All about It

I do some of my best thinking in the shower. Yesterday morning, while I was washing my hair, I came up with about four good concepts for the story I’m working on, things that will add depth and breadth to the tale. I’d already written the first 1500 words or so, and I knew where the story was headed, but all of a sudden I had the big picture, which was even bigger than I had in mind when I started out. Love it when that happens. I scrawled about two pages of notes on the left-hand pages of the notebook I’m using to write the story as soon as I got out of the shower. I didn’t want to forget any of it.

Wednesday was my first trip into Houston since Harvey. I was supposed to go on Tuesday evening to a press screening for It, but that got moved to Wednesday morning. Probably something to do with the curfew. I had heard traffic was bad in the city, and I was going in during morning rush hour, so I allowed two hours to get there, for a trip that normally would have taken 45 minutes, tops. I passed one neighborhood near the airport where the yards across from the houses contained piles of household belongings waiting to be picked up by the city. It looks like they lost just about everything, on the ground floor, at least.

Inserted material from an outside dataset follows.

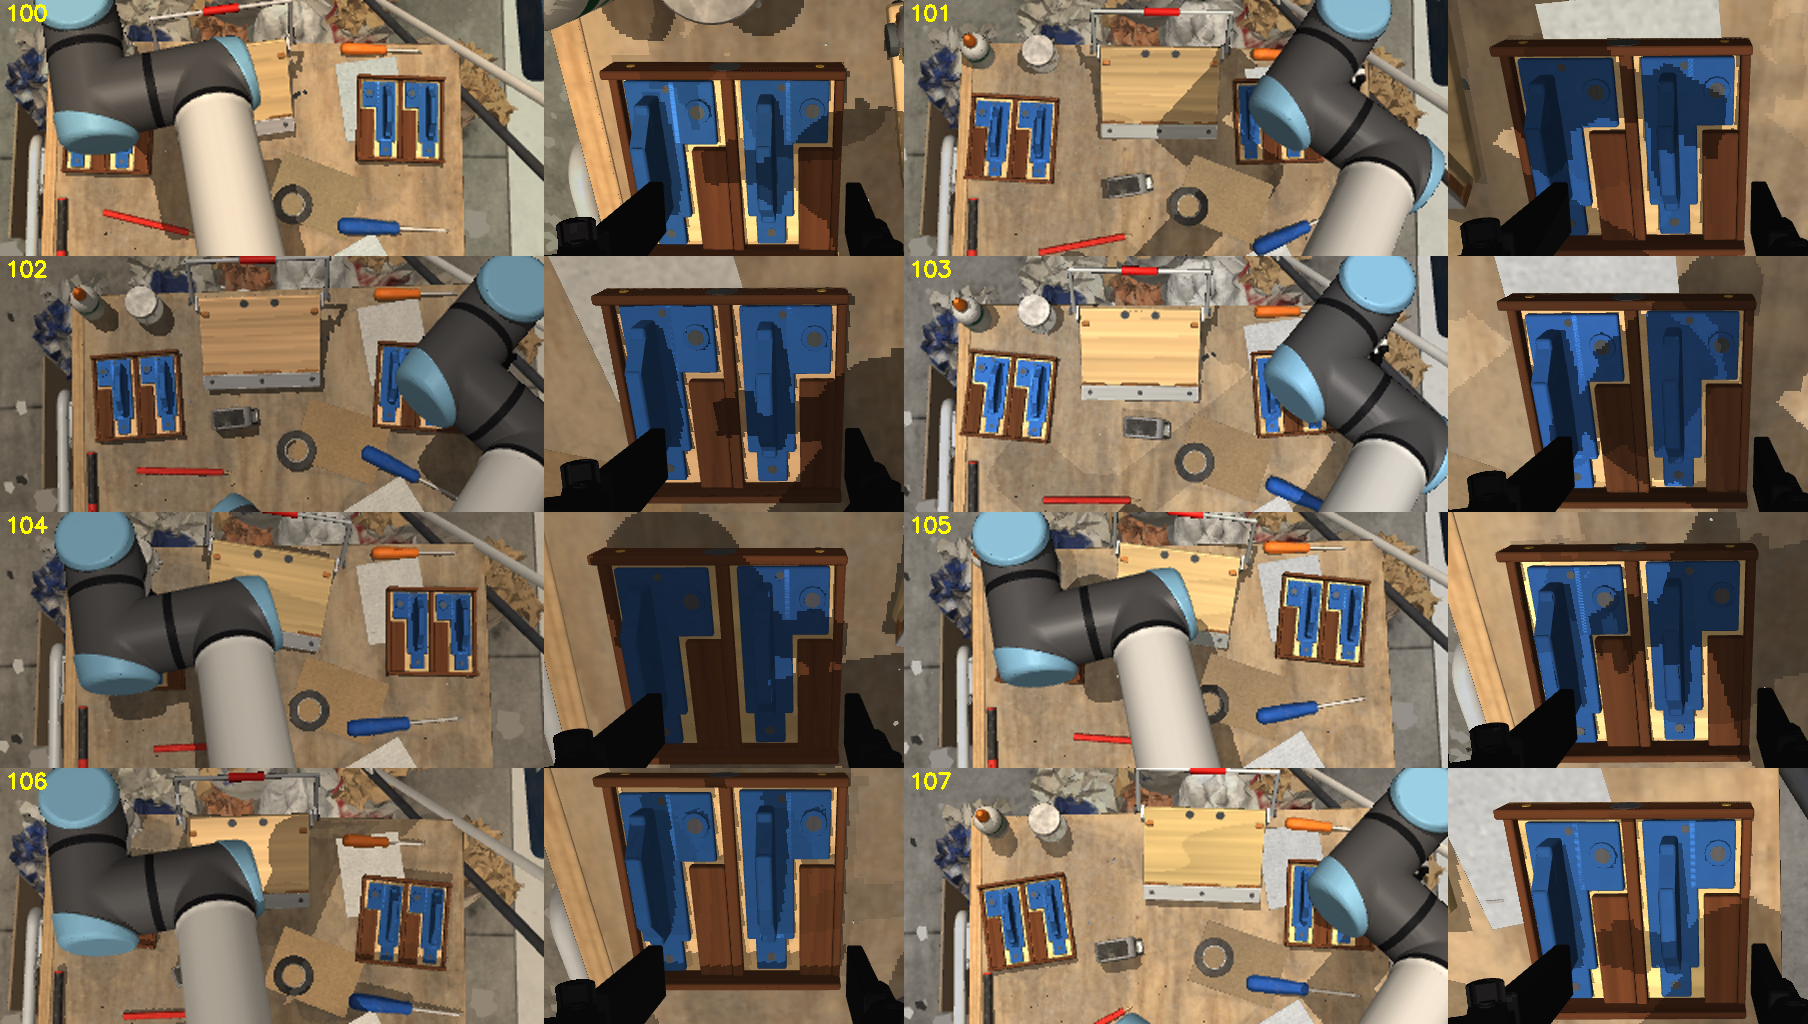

I didn’t run into any major backups until I got to the 610 loop (the innermost loop around the city). I only had to go about 10 miles on that loop, but it took the better part of half an hour. Once I got off on I-10, it was clear sailing, and the trip only took about an hour and a quarter total. Some of the other reviewers who were coming from different parts of town had a much worse time of it than I did. One guy set out at 7 am and was late arriving for the 10 am showtime.

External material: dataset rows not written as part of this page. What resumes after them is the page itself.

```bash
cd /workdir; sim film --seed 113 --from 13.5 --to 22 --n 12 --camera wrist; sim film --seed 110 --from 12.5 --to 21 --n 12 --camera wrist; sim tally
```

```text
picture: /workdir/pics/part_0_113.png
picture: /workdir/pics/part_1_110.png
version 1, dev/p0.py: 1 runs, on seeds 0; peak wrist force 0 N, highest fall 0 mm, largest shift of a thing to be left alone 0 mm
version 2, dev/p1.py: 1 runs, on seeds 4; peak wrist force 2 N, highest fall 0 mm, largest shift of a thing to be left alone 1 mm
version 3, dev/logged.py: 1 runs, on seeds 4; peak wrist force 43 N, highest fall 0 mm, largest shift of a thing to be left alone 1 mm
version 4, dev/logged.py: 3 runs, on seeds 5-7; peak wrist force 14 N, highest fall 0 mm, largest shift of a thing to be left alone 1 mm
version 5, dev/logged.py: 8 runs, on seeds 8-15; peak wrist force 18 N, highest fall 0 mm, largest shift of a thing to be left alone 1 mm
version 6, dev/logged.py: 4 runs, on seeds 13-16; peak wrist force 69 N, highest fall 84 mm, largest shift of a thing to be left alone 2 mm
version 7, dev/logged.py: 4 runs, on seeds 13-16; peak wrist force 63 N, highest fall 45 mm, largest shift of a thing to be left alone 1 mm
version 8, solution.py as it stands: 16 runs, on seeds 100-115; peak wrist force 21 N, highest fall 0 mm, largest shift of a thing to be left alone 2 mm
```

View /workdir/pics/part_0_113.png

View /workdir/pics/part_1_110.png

This was the first time I ever attended a press screening. Many of the people there seemed to recognize each other. They weren’t a chatty bunch, really. I figured we’d ask who we were reviewing for or something, but that conversation never got started. There were maybe 25 of us in total. The multiplex wasn’t yet open for business, so we had the place all to ourselves. The concessions weren’t open, though, so no popcorn! The projectionist popped into the theater and joked: For $50 I’ll project it on the IMAX screen. I would have taken him up on that!

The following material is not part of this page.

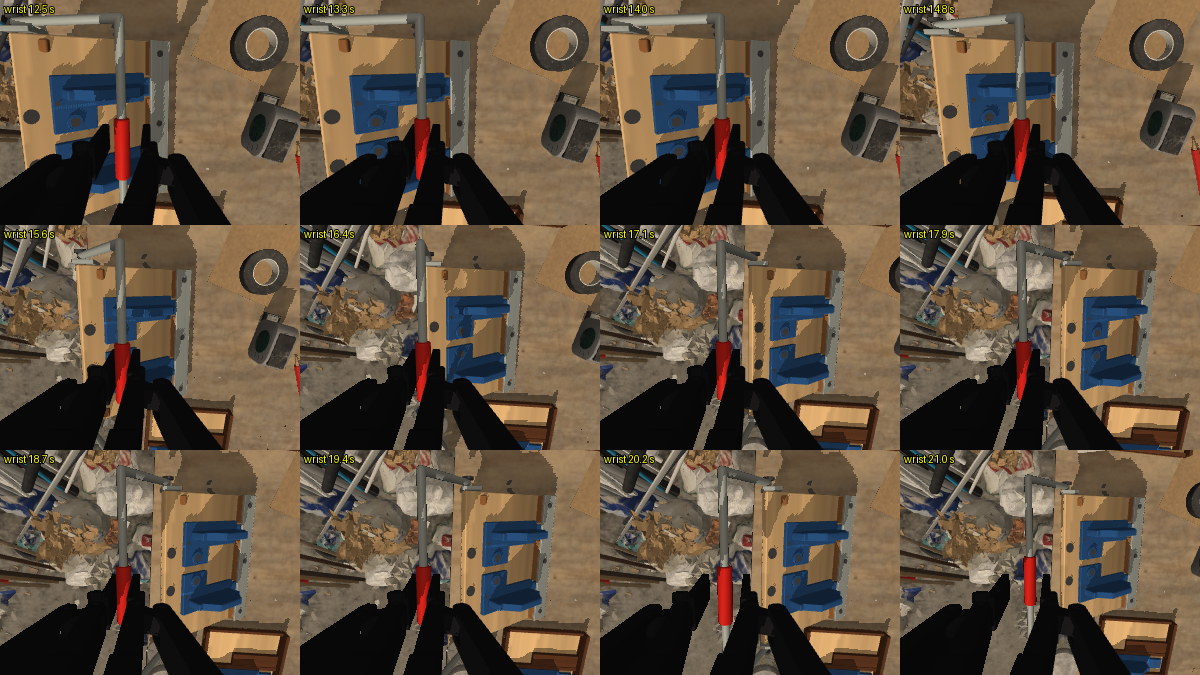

It was a digital print being shown from a computer. The title card on the screen said, “You’ll float, too.” One of the reviewers near me joked, “That’s better than the alternative, really, given recent events.” Before the movie started, there was a brief video message from Stephen King, which ended on one of his menacing notes that scared the reviewer next to me as much as anything in the film! The movie kicked off (you can find my review here), and once it was over we all filed out past the Sony media rep, who asked us for our impressions, but she didn’t seem to want to much detail. Just whether or not we liked it. She handed out a couple of promo items: a red balloon-shaped inflatable beach ball and a cute little balloon pin. The drive back north was comparatively quick, and I didn’t encounter any of the backups that plague people in other parts of the city. Guess I was lucky.

When Tobe Hooper died, I realized I’d never seen The Texas Chainsaw Massacre. I don’t know how I missed it: it would certainly have been something we would have rented during my first few years in college after VHS tapes made movies generally available. So I decided to queue it up last night from iTunes. I guess you’d have to have seen it in context. It was massively controversial at the time, banned in a lot of places, given an X rating before a few cuts, but it’s relatively mild by modern standards. I’ve seen worse on cable TV programs lately. There was hardly any gore or blood, and most of the murders were one-and-done episodes. Blink and you’d miss them.

I really enjoyed season 3 of Narcos on Netflix. The season moves on beyond Pablo Escobar to the Cali Cartel, and it ditches the main character from the previous two seasons. Can’t say I missed him at all: Javier Pena was by far the more interesting of the two, and bringing him to the forefront elevated the series. There were some great characters among the bad guys: Chepe was a hoot and Pacho was someone you wouldn’t want to mess with. Jorge Salcedo was the most fascinating: someone who still considered himself a good guy despite the fact that he was up to his eyeballs with the cartel and he put his familiy in terrible danger. He ended up in witsec (but apparently he still gives interviews!), but I feared for his life for most of the episodes.

And what is there to say about Twin Peaks but, wow. What was that? I’ve been reading think pieces about the series and the two-part finale over the past several days, and I think I get it. There is a lot to process, though, and I wish I had an eighteen-hour chunk of time where I could binge through the whole thing beginning to end now that I know how it’s going to turn out. I think there would be a lot from the early episodes that would make much more sense now. It was certainly an experience, and I hope more people get to see it once it’s out on DVD.